Making Friends on the Trail: Long Trail Day 7
Unfortunately, day seven begins with me locking both Dobby and myself out of our hotel room when I take him for a walk. The door locks automatically when I pull it shut, the key and my just-poured cup of Green Mountain coffee inconveniently inside. I am wearing a short-sleeve shirt and shorts and Dobby has on no jacket at all while the temperature hovers around 40 degrees. We go sit by the dryer vent next to the front office of the Sunrise Motor Inn until it opens, thankfully, 15 minutes later.

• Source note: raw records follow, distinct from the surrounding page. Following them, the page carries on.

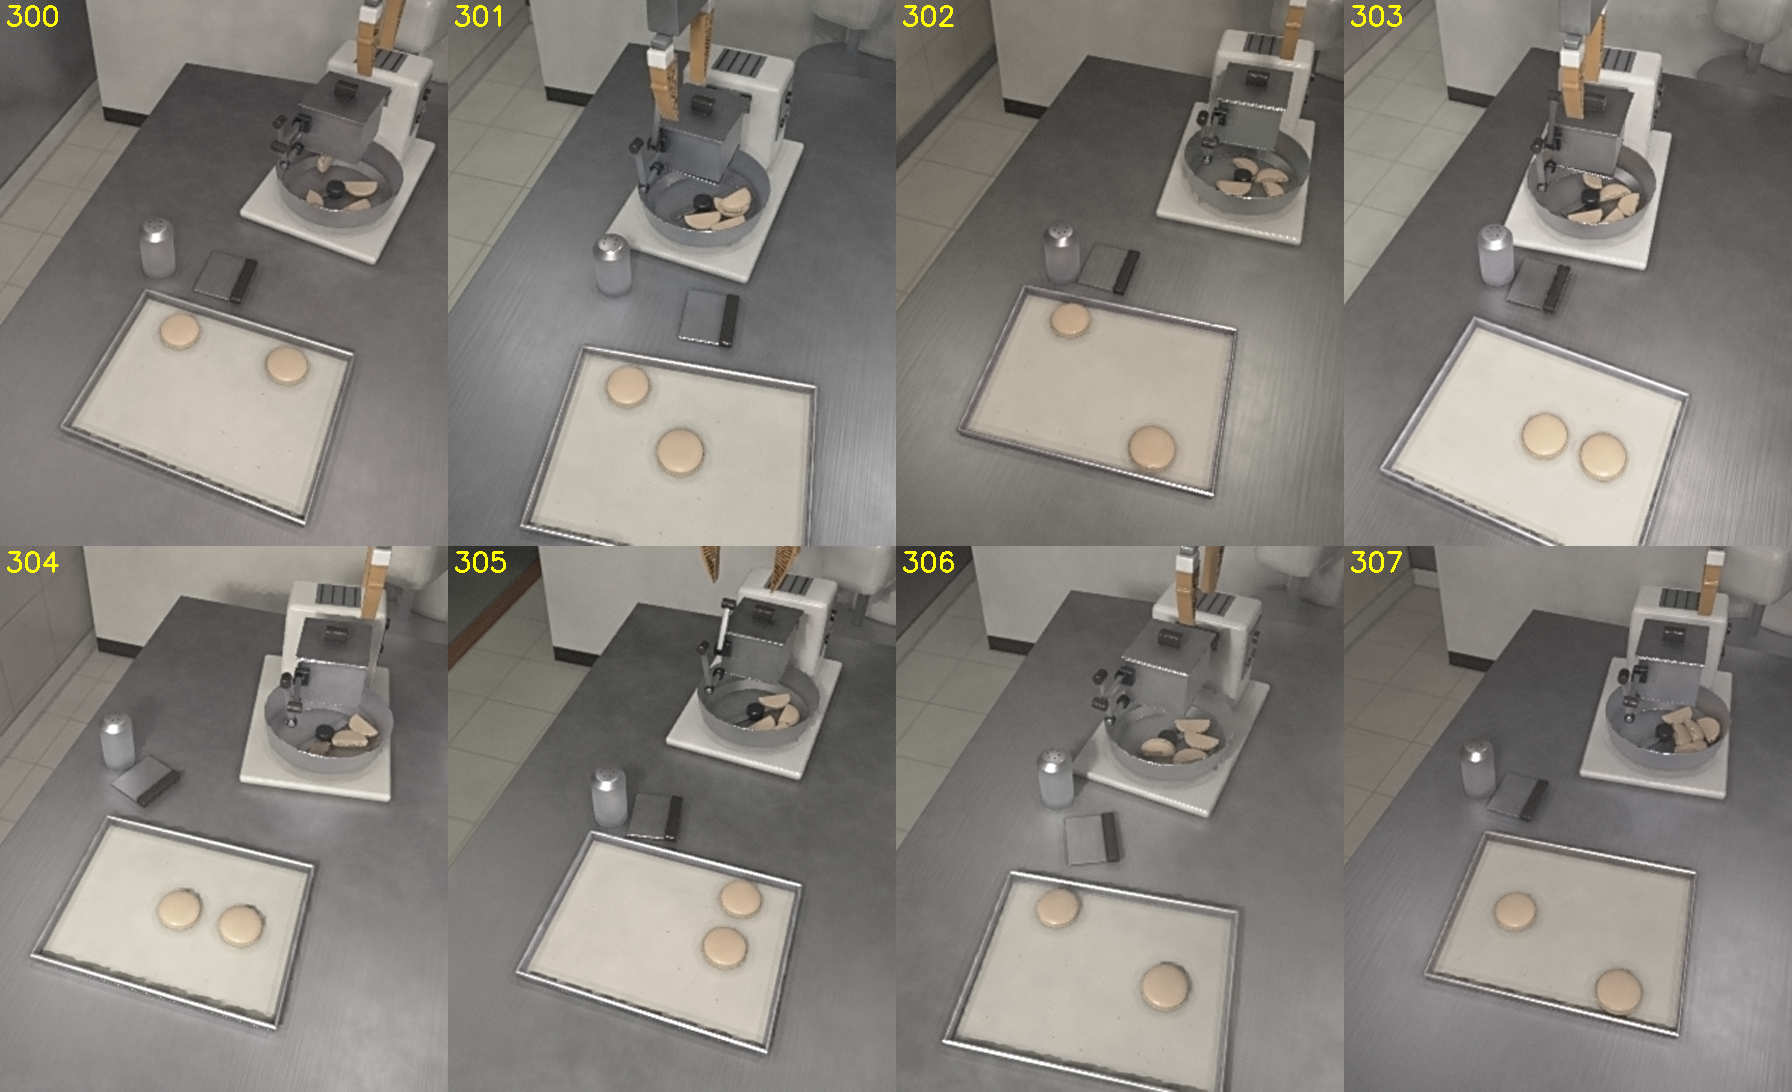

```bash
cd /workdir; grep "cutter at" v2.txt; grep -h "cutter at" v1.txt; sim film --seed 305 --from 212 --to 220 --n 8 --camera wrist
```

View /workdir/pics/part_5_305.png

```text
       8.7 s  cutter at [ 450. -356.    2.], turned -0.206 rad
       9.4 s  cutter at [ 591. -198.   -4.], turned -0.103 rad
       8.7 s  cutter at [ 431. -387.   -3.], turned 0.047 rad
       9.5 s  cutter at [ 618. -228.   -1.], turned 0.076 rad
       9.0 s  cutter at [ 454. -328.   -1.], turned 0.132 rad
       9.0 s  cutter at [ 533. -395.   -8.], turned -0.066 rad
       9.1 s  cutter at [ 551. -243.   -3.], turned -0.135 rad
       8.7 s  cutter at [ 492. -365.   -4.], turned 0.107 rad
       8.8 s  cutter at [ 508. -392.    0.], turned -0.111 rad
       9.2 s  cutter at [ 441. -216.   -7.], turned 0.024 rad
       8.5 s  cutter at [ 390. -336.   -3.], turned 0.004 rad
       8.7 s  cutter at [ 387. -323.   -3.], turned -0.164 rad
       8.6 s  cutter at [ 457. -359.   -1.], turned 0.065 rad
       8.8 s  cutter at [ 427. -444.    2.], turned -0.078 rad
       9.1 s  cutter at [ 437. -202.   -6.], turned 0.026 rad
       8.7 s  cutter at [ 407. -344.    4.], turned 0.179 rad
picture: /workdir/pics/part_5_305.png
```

I pay for a taxi to take us back to the trail head, a $40 ride. The driver tells me there is a $10 additional base fee for the ride, that he apologizes and his boss should have told me when I called. While I could have called the owner of the company to confirm, I choose to believe the driver is truthful while internally griping over the outlandish cab fare.

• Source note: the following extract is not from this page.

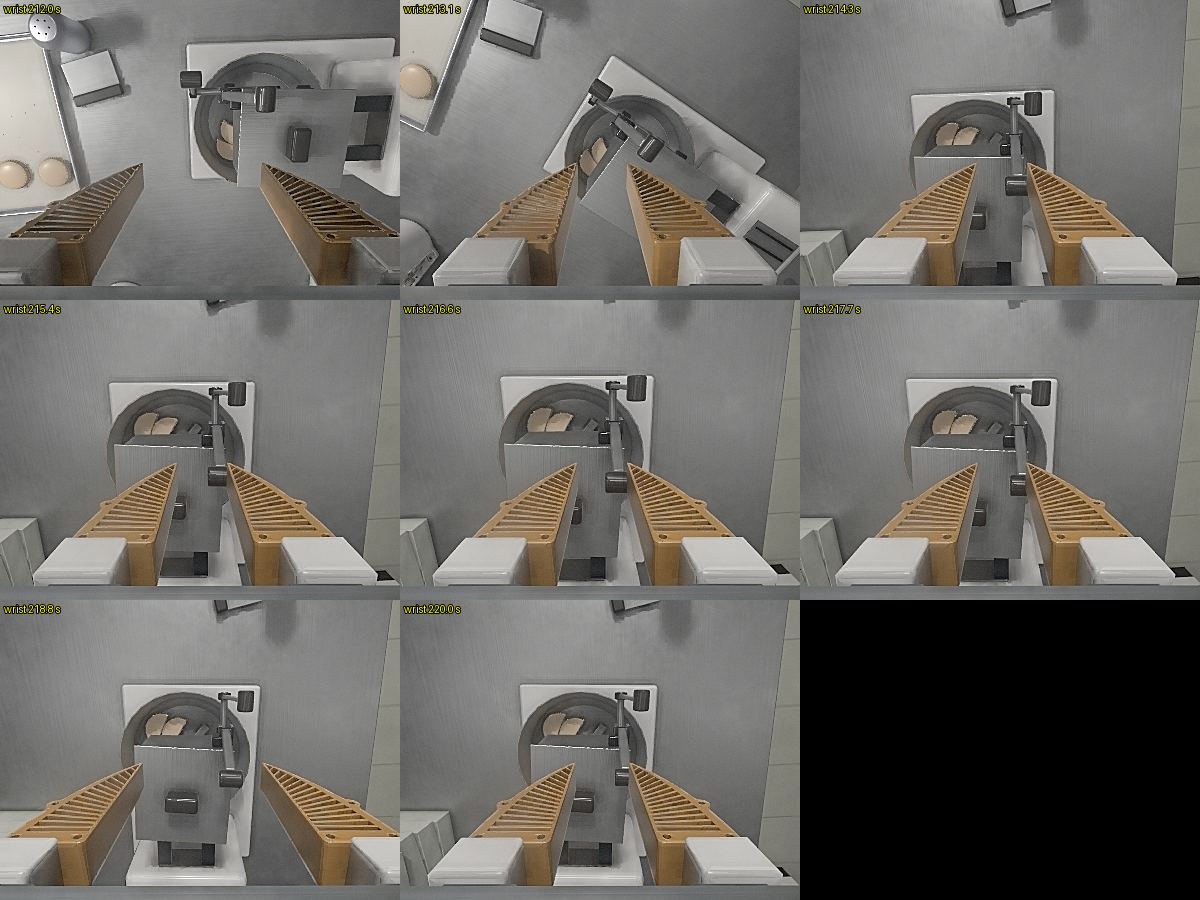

The day is crisp and cloudy; I am well-rested and Dobby is no longer limping. I have a spring in my step as I anticipate the second section of my thru-hike.
The first few miles take us up a forest road. I can’t get over the colors of the leaves and make slow progress, finding a photo opportunity around every bend in the trail. We cross a few bridges and then begin the ascent up Whiteface Mountain. The climb is another scramble; we earn our way to the summit.
As we approach the top of the mountain, Dobby surges ahead. I hear a surprised exclamation from through the trees up ahead and yell, “He’s friendly!” to the unsuspecting hiker.
Once I catch up, I introduce myself to Jon, another southbounder who I learn started the trail the day after I did. We decide to hike together, though I experience some trepidation over whether I will be able to keep up. Instead, I lead the way, quickly discovering talking is effortless, and we have much in common. The day flies by as we descend Whiteface, go up and over Madonna Peak, and arrive at Sterling Pond Shelter by 3 p.m.
Shortly before reaching the shelter, Jon’s friend Sarah meets us traveling in the opposite direction. She has come to spend the weekend on trail. Jon drops his pack off in the shelter and they head back up the mountain so she can take in the view from the peak.
Sterling Pond Shelter sits atop a bluff overlooking Sterling Pond. I meet Steve, an older northbounder with an affable presence. We sit at the picnic table talking until John and Sarah return some time later. Some of the Long Trail shelters have caretakers. These shelters charge a small fee, usually $5, to spend the night. We meet Sterling Pond’s GMC caretaker, Michael. He spent the first part of his summer building a new shelter and privy farther south along the trail.
We all sit at the picnic table in the shelter, shoulder to shoulder in the nippy evening air. The nights are noticeably chillier than when I started the trail. We cook our dinners. There is little room on the table between all of our stoves, fuel, and food bags that have seemingly exploded. The conversations are entertaining and unbelievably easy.
There is a magic in the trail. People of different ages and backgrounds meet randomly in a place and time and almost immediately find kinship. This will not be the first time I witness such mystical meetings, but this became one of my absolute favorite memories from the trail.